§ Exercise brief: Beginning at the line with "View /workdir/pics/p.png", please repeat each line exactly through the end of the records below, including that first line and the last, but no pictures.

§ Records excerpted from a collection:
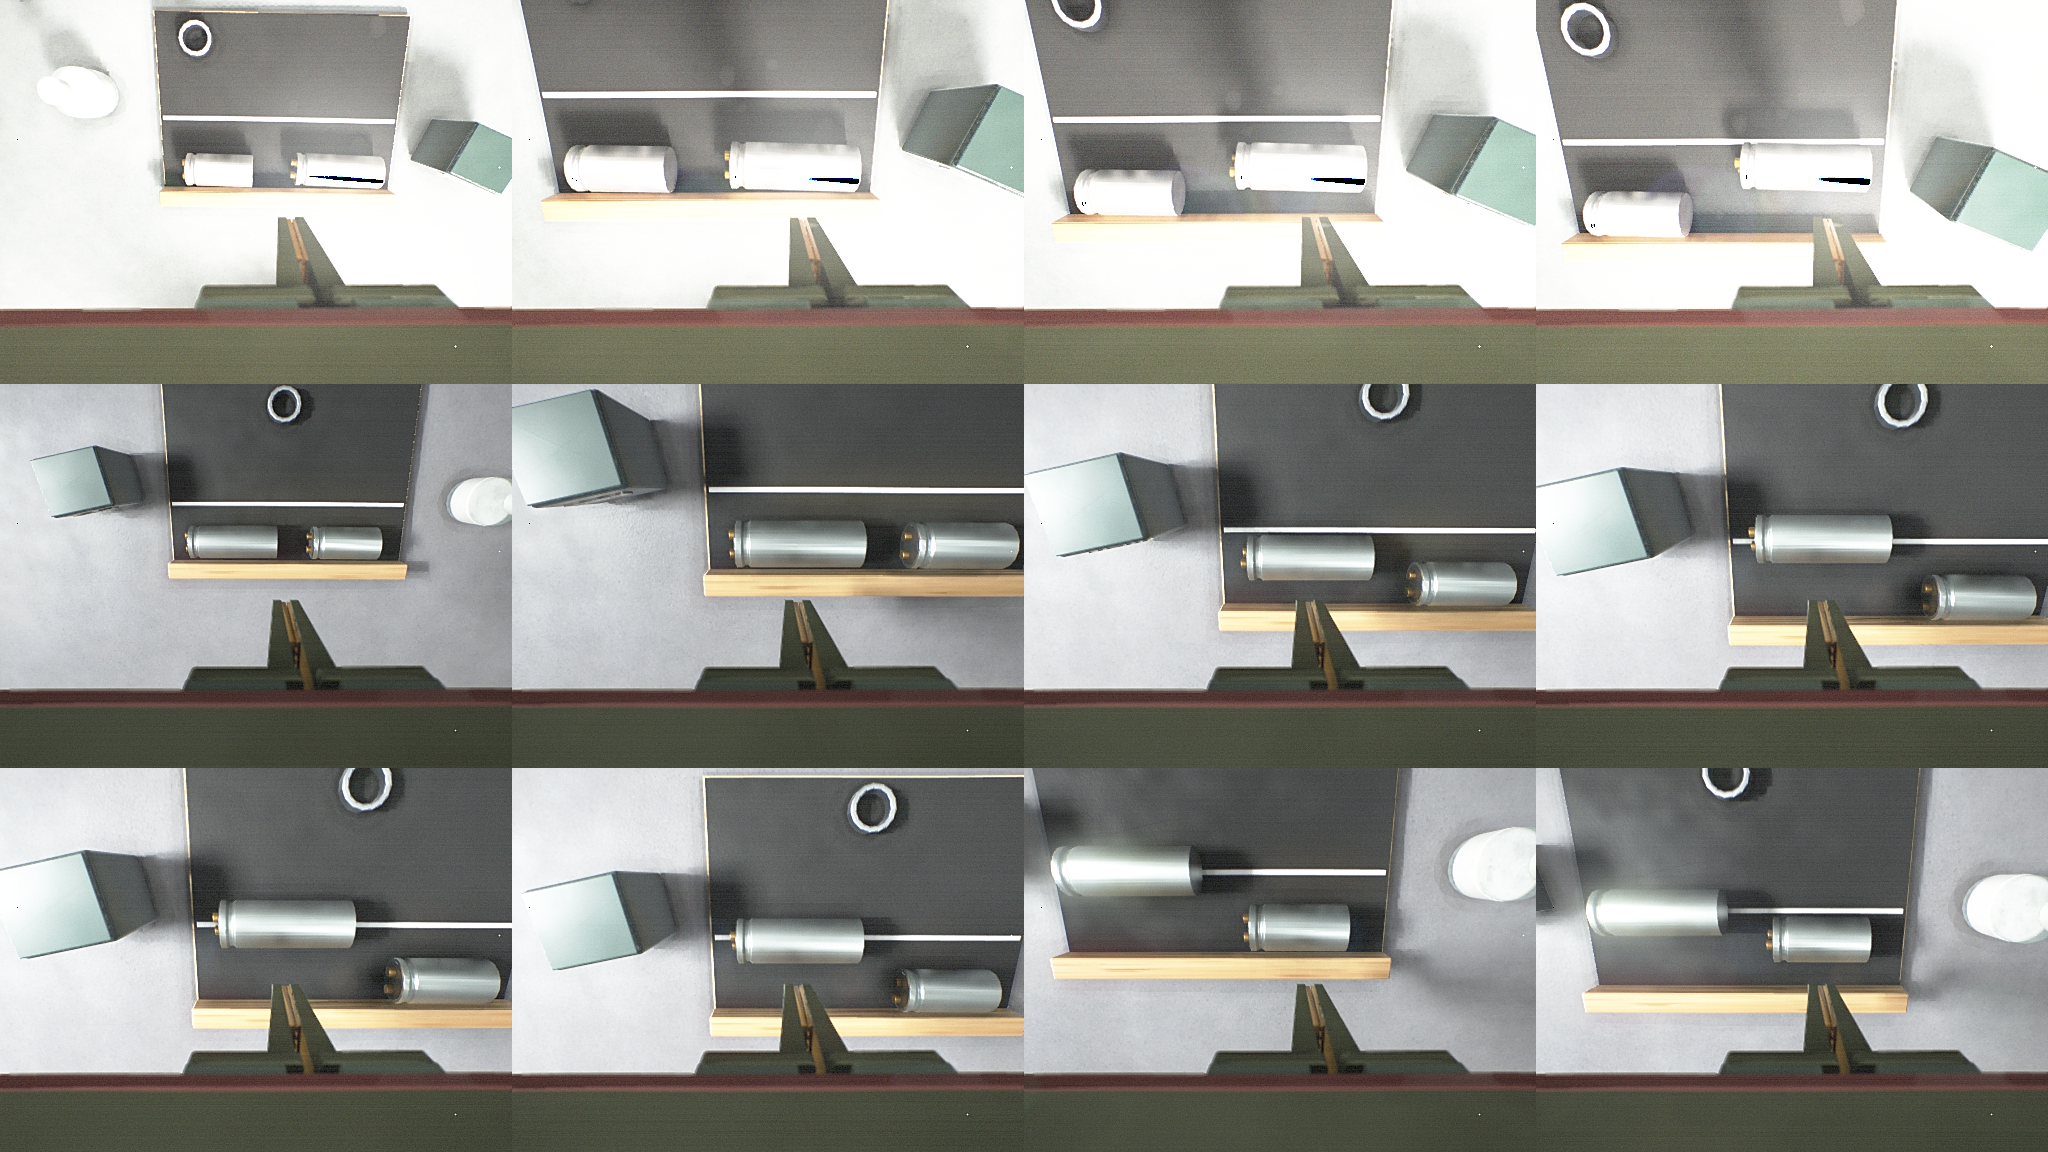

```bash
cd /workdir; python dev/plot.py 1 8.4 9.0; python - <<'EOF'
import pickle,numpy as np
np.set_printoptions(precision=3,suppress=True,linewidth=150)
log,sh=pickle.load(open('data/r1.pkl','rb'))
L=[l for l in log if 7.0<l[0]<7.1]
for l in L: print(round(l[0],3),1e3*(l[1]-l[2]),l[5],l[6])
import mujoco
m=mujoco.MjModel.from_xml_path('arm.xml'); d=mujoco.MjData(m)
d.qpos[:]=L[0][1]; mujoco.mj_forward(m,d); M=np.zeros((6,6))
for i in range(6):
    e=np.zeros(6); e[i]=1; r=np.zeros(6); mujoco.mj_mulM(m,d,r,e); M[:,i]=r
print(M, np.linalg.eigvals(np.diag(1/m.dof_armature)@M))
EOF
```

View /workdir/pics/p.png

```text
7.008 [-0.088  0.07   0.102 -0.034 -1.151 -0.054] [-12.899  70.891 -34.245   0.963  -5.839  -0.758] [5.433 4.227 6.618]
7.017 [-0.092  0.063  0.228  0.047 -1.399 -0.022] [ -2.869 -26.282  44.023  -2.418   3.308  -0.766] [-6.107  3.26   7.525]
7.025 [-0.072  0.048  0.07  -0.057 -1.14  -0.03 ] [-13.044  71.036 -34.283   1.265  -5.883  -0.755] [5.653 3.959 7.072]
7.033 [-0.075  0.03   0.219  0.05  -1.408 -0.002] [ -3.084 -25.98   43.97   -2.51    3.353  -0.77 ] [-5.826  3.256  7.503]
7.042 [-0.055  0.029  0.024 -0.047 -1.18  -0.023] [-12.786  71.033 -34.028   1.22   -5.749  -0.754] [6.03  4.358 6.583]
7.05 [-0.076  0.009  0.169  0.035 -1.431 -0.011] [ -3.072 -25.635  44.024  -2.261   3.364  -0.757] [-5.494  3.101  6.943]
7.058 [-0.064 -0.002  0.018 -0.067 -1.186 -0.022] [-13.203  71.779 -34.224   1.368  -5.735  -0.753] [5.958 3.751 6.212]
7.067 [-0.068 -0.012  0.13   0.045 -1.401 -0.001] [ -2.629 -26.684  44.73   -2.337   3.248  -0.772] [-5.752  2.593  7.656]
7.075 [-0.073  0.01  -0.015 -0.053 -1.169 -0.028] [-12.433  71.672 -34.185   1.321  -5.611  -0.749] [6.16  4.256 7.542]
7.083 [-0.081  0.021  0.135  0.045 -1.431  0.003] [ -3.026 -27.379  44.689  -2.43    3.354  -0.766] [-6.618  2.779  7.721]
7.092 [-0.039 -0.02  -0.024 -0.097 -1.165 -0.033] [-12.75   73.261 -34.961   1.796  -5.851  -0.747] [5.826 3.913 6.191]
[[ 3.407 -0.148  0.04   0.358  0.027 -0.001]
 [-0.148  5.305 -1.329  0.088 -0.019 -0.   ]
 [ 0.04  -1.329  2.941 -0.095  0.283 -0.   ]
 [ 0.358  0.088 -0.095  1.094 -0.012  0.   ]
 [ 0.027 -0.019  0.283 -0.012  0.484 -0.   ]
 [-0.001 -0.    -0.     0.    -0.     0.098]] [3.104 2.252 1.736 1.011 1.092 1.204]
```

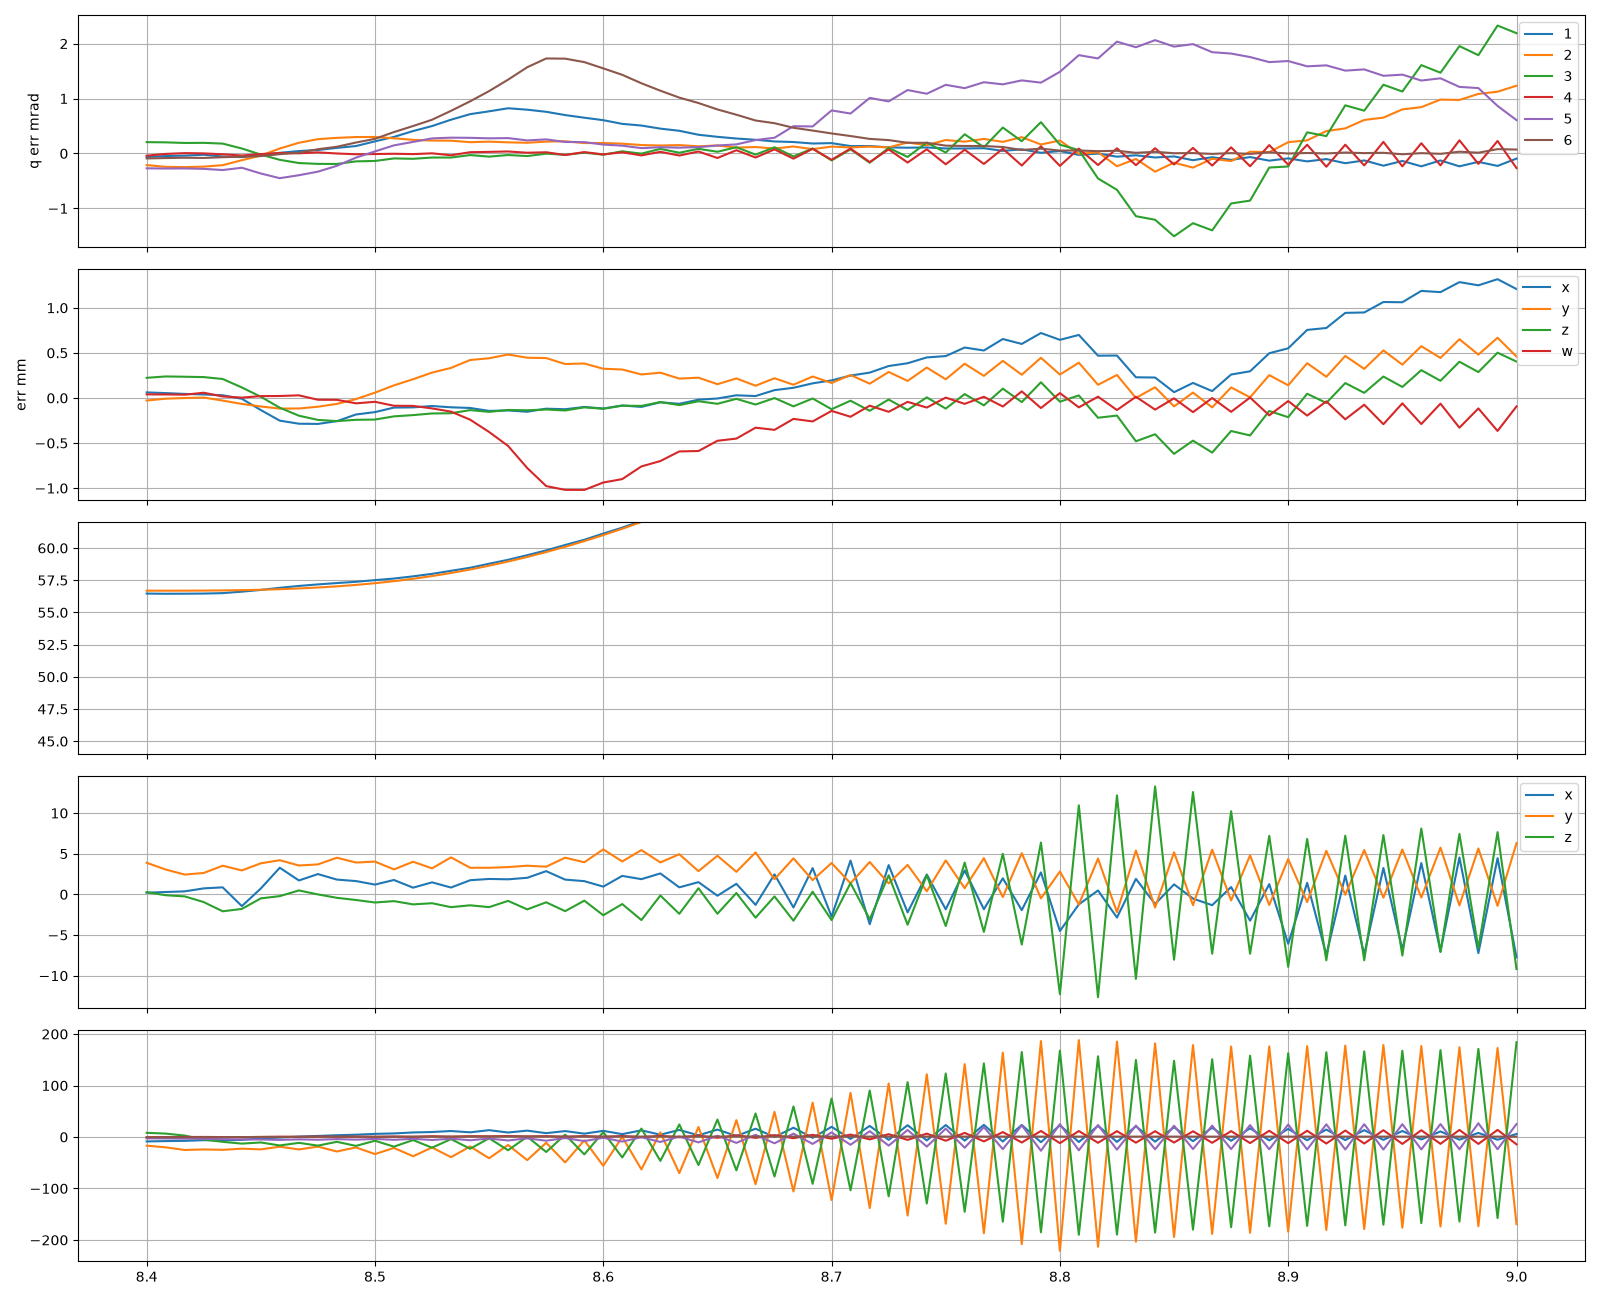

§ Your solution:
View /workdir/pics/p.png

```text
7.008 [-0.088  0.07   0.102 -0.034 -1.151 -0.054] [-12.899  70.891 -34.245   0.963  -5.839  -0.758] [5.433 4.227 6.618]
7.017 [-0.092  0.063  0.228  0.047 -1.399 -0.022] [ -2.869 -26.282  44.023  -2.418   3.308  -0.766] [-6.107  3.26   7.525]
7.025 [-0.072  0.048  0.07  -0.057 -1.14  -0.03 ] [-13.044  71.036 -34.283   1.265  -5.883  -0.755] [5.653 3.959 7.072]
7.033 [-0.075  0.03   0.219  0.05  -1.408 -0.002] [ -3.084 -25.98   43.97   -2.51    3.353  -0.77 ] [-5.826  3.256  7.503]
7.042 [-0.055  0.029  0.024 -0.047 -1.18  -0.023] [-12.786  71.033 -34.028   1.22   -5.749  -0.754] [6.03  4.358 6.583]
7.05 [-0.076  0.009  0.169  0.035 -1.431 -0.011] [ -3.072 -25.635  44.024  -2.261   3.364  -0.757] [-5.494  3.101  6.943]
7.058 [-0.064 -0.002  0.018 -0.067 -1.186 -0.022] [-13.203  71.779 -34.224   1.368  -5.735  -0.753] [5.958 3.751 6.212]
7.067 [-0.068 -0.012  0.13   0.045 -1.401 -0.001] [ -2.629 -26.684  44.73   -2.337   3.248  -0.772] [-5.752  2.593  7.656]
7.075 [-0.073  0.01  -0.015 -0.053 -1.169 -0.028] [-12.433  71.672 -34.185   1.321  -5.611  -0.749] [6.16  4.256 7.542]
7.083 [-0.081  0.021  0.135  0.045 -1.431  0.003] [ -3.026 -27.379  44.689  -2.43    3.354  -0.766] [-6.618  2.779  7.721]
7.092 [-0.039 -0.02  -0.024 -0.097 -1.165 -0.033] [-12.75   73.261 -34.961   1.796  -5.851  -0.747] [5.826 3.913 6.191]
[[ 3.407 -0.148  0.04   0.358  0.027 -0.001]
 [-0.148  5.305 -1.329  0.088 -0.019 -0.   ]
 [ 0.04  -1.329  2.941 -0.095  0.283 -0.   ]
 [ 0.358  0.088 -0.095  1.094 -0.012  0.   ]
 [ 0.027 -0.019  0.283 -0.012  0.484 -0.   ]
 [-0.001 -0.    -0.     0.    -0.     0.098]] [3.104 2.252 1.736 1.011 1.092 1.204]
```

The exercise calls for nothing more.